Some people have. Bob Knight, we're guessing. John Milius, probz. A guy that nearly won an NBA dunk competition by blowing out a candle on a cupcake while he dunked? Definitely not.
That's the fun behind all of this, though. It's not our money, that the Pacers signed Green to (at least until we buy our niece one of those Simon cards to go shop with next December), and the last four years of his career should have us enthused about his growth. He did well in Russia, worked hard in the D-League, and played above-average ball with the Nets last season.
The legs, apparently not weighted down by shooting a quite-nice 39 percent from behind the three-point arc last year, are still there.
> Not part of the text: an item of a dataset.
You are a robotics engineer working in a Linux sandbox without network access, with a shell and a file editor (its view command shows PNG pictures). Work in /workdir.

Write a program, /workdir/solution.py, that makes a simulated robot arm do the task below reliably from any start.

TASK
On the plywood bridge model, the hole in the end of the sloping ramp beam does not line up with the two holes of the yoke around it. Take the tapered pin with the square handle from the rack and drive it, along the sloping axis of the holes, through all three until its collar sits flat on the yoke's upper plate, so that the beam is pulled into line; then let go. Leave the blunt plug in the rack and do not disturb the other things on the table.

Of course, the history is still dragging down our perception of the player. We present this not as to embarrass the great Britt Robson (one of the smartest and typically-accurate NBA scribes out there) when he wrote this as a Timberwolves beat writer four years ago, but we'd also like to remind you as well as us about Green's history:
"During a Wolves' timeout in the second quarter, Gerald Green spent the entire time well removed from the circular huddle, where, you know, he might glean some information that would improve on his reputation for not knowing where to go in the offensive and defensive sets. Instead Green was conversing with the injured Ratliff near the end of the bench. Twelve seconds after play resumed, Gomes picked up his third foul and with McCants also saddled with three, Sichting sent Green into the game. Thirty eight seconds after that, Green receives a pass just over center court from McCants for his first touch. Kobe and Lakers' rookie Jarvis Crittenton immediately sneak up behind Green and knock the ball from his grasp, resulting in a ruthlessly gorgeous, but rather embarrassing to Green, breakaway slam by Kobe. Two or three years from now, Gerald Green will be back in his old neighborhood, alternately bragging about his NBA career and complaining how he got screwed because nobody gave him a chance to play."
And though this may have been one pull quote from an extended conversation about Green's attributes with new Pacers GM Kevin Pritchard, the go-to line from Keefer's column is a bit worrying:
"He's one of the most dynamic athletes I've seen," Pritchard said.
"Dynamic athlete" shouldn't matter right now. What we're looking at, as Green hits age 27 midway through the season following a year that he nailed a very nice 39 percent of his three-pointers last year, is the potential for a well-rounded guard. The hope that the NBA's highest leaper could roam the baselines and destroy defenders on impact based solely on his legs has long gone — that part of Green's game didn't translate. What appears to be in the midst of carrying over from this time spent on the fringes, and we're giddy as we write this, is the idea that Gerald Green can turn into a well-rounded all-around player at shooting guard.
The Pacers just signed him through his prime. Green's mechanics on his jumper were never worth worrying about; you just got the idea that he was about 10,000 more practice tries away from turning it into a consistent threat. His legs and frame still look spindly; but at a position that has lost its relevance in recent years, this shouldn't be a problem. At half the league's average salary, Gerald Green's scoring could put a team over the top.
What a remarkable turnaround, for someone who was an afterthought until last winter.
Assuming things continue apace, of course. Green was decidedly below-average until his 31-game stint with the Nets last year, but players who jump directly to terrible NBA teams from high school that don't give a crap usually are usually decidedly below-average. We'd worry about the guy after he finally gets his big NBA deal; but he's also on a tough team with a series of strong leaders that is practicing balls out in the heat of August. Pardon our late-summer rosiness, but can't this work out?
It can. It really can, if the Pacers give it some time, and Green gives it a go.
Years after that candle blew out oh, shut up Kelly. This could be pretty sweet. Keep shooting, GG.